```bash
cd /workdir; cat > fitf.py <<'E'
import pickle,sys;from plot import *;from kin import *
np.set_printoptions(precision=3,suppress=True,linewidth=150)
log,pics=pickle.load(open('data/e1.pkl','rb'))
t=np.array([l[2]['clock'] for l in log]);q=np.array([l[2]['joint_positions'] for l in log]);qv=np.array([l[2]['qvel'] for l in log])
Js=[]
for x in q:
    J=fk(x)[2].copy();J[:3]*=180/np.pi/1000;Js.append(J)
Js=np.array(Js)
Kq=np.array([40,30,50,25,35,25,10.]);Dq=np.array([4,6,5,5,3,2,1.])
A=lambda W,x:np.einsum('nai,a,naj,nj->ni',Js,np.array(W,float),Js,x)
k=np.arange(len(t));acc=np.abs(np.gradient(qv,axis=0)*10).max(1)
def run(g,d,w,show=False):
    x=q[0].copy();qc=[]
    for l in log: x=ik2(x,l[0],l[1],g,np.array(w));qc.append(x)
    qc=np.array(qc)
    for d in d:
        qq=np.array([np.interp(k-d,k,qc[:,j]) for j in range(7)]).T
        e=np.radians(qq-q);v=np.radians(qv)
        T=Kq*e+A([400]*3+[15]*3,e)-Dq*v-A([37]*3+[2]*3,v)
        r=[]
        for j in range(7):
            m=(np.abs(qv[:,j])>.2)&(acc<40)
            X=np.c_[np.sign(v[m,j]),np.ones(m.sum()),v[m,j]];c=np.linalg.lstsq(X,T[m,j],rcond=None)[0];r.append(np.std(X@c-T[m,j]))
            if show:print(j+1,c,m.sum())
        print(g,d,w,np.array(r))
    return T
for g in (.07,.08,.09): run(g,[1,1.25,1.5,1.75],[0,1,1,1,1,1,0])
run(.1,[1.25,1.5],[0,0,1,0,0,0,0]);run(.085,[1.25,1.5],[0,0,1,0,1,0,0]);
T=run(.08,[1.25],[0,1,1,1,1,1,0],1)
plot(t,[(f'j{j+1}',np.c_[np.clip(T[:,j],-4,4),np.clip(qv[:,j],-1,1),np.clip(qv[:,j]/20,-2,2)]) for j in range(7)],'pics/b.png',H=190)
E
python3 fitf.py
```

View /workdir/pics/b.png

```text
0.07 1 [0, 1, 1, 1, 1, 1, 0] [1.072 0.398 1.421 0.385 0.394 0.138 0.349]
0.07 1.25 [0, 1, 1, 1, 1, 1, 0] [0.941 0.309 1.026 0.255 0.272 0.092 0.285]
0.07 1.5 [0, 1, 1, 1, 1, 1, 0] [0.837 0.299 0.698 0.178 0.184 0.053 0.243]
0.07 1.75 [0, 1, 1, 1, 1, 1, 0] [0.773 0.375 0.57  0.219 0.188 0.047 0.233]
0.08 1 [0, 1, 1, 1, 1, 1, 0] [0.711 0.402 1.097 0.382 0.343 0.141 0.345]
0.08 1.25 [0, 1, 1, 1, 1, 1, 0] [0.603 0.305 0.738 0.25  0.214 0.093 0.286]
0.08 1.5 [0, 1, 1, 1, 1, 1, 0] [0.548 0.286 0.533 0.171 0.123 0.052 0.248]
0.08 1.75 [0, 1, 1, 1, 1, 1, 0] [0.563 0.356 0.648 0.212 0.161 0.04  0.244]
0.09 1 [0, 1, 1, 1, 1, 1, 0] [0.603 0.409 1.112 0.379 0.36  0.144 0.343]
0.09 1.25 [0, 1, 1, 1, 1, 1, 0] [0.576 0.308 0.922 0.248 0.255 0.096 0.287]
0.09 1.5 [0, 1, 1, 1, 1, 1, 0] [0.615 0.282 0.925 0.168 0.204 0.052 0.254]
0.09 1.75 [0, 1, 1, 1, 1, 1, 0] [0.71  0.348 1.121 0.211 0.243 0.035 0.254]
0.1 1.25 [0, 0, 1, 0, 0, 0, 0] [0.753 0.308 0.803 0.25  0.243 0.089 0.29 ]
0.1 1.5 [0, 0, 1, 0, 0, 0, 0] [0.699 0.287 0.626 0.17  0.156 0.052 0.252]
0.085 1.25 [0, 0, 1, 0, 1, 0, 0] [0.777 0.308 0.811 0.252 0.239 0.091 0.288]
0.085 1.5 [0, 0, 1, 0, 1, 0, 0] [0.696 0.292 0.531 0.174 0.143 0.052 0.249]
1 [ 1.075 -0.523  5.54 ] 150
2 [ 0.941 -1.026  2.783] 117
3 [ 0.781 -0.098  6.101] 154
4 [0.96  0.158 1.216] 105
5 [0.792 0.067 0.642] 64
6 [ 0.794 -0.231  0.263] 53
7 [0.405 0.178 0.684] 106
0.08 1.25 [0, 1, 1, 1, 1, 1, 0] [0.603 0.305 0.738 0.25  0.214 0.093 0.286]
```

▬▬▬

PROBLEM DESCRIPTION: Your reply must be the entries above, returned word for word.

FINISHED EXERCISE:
```bash
cd /workdir; cat > fitf.py <<'E'
import pickle,sys;from plot import *;from kin import *
np.set_printoptions(precision=3,suppress=True,linewidth=150)
log,pics=pickle.load(open('data/e1.pkl','rb'))
t=np.array([l[2]['clock'] for l in log]);q=np.array([l[2]['joint_positions'] for l in log]);qv=np.array([l[2]['qvel'] for l in log])
Js=[]
for x in q:
    J=fk(x)[2].copy();J[:3]*=180/np.pi/1000;Js.append(J)
Js=np.array(Js)
Kq=np.array([40,30,50,25,35,25,10.]);Dq=np.array([4,6,5,5,3,2,1.])
A=lambda W,x:np.einsum('nai,a,naj,nj->ni',Js,np.array(W,float),Js,x)
k=np.arange(len(t));acc=np.abs(np.gradient(qv,axis=0)*10).max(1)
def run(g,d,w,show=False):
    x=q[0].copy();qc=[]
    for l in log: x=ik2(x,l[0],l[1],g,np.array(w));qc.append(x)
    qc=np.array(qc)
    for d in d:
        qq=np.array([np.interp(k-d,k,qc[:,j]) for j in range(7)]).T
        e=np.radians(qq-q);v=np.radians(qv)
        T=Kq*e+A([400]*3+[15]*3,e)-Dq*v-A([37]*3+[2]*3,v)
        r=[]
        for j in range(7):
            m=(np.abs(qv[:,j])>.2)&(acc<40)
            X=np.c_[np.sign(v[m,j]),np.ones(m.sum()),v[m,j]];c=np.linalg.lstsq(X,T[m,j],rcond=None)[0];r.append(np.std(X@c-T[m,j]))
            if show:print(j+1,c,m.sum())
        print(g,d,w,np.array(r))
    return T
for g in (.07,.08,.09): run(g,[1,1.25,1.5,1.75],[0,1,1,1,1,1,0])
run(.1,[1.25,1.5],[0,0,1,0,0,0,0]);run(.085,[1.25,1.5],[0,0,1,0,1,0,0]);
T=run(.08,[1.25],[0,1,1,1,1,1,0],1)
plot(t,[(f'j{j+1}',np.c_[np.clip(T[:,j],-4,4),np.clip(qv[:,j],-1,1),np.clip(qv[:,j]/20,-2,2)]) for j in range(7)],'pics/b.png',H=190)
E
python3 fitf.py
```

View /workdir/pics/b.png

```text
0.07 1 [0, 1, 1, 1, 1, 1, 0] [1.072 0.398 1.421 0.385 0.394 0.138 0.349]
0.07 1.25 [0, 1, 1, 1, 1, 1, 0] [0.941 0.309 1.026 0.255 0.272 0.092 0.285]
0.07 1.5 [0, 1, 1, 1, 1, 1, 0] [0.837 0.299 0.698 0.178 0.184 0.053 0.243]
0.07 1.75 [0, 1, 1, 1, 1, 1, 0] [0.773 0.375 0.57  0.219 0.188 0.047 0.233]
0.08 1 [0, 1, 1, 1, 1, 1, 0] [0.711 0.402 1.097 0.382 0.343 0.141 0.345]
0.08 1.25 [0, 1, 1, 1, 1, 1, 0] [0.603 0.305 0.738 0.25  0.214 0.093 0.286]
0.08 1.5 [0, 1, 1, 1, 1, 1, 0] [0.548 0.286 0.533 0.171 0.123 0.052 0.248]
0.08 1.75 [0, 1, 1, 1, 1, 1, 0] [0.563 0.356 0.648 0.212 0.161 0.04  0.244]
0.09 1 [0, 1, 1, 1, 1, 1, 0] [0.603 0.409 1.112 0.379 0.36  0.144 0.343]
0.09 1.25 [0, 1, 1, 1, 1, 1, 0] [0.576 0.308 0.922 0.248 0.255 0.096 0.287]
0.09 1.5 [0, 1, 1, 1, 1, 1, 0] [0.615 0.282 0.925 0.168 0.204 0.052 0.254]
0.09 1.75 [0, 1, 1, 1, 1, 1, 0] [0.71  0.348 1.121 0.211 0.243 0.035 0.254]
0.1 1.25 [0, 0, 1, 0, 0, 0, 0] [0.753 0.308 0.803 0.25  0.243 0.089 0.29 ]
0.1 1.5 [0, 0, 1, 0, 0, 0, 0] [0.699 0.287 0.626 0.17  0.156 0.052 0.252]
0.085 1.25 [0, 0, 1, 0, 1, 0, 0] [0.777 0.308 0.811 0.252 0.239 0.091 0.288]
0.085 1.5 [0, 0, 1, 0, 1, 0, 0] [0.696 0.292 0.531 0.174 0.143 0.052 0.249]
1 [ 1.075 -0.523  5.54 ] 150
2 [ 0.941 -1.026  2.783] 117
3 [ 0.781 -0.098  6.101] 154
4 [0.96  0.158 1.216] 105
5 [0.792 0.067 0.642] 64
6 [ 0.794 -0.231  0.263] 53
7 [0.405 0.178 0.684] 106
0.08 1.25 [0, 1, 1, 1, 1, 1, 0] [0.603 0.305 0.738 0.25  0.214 0.093 0.286]
```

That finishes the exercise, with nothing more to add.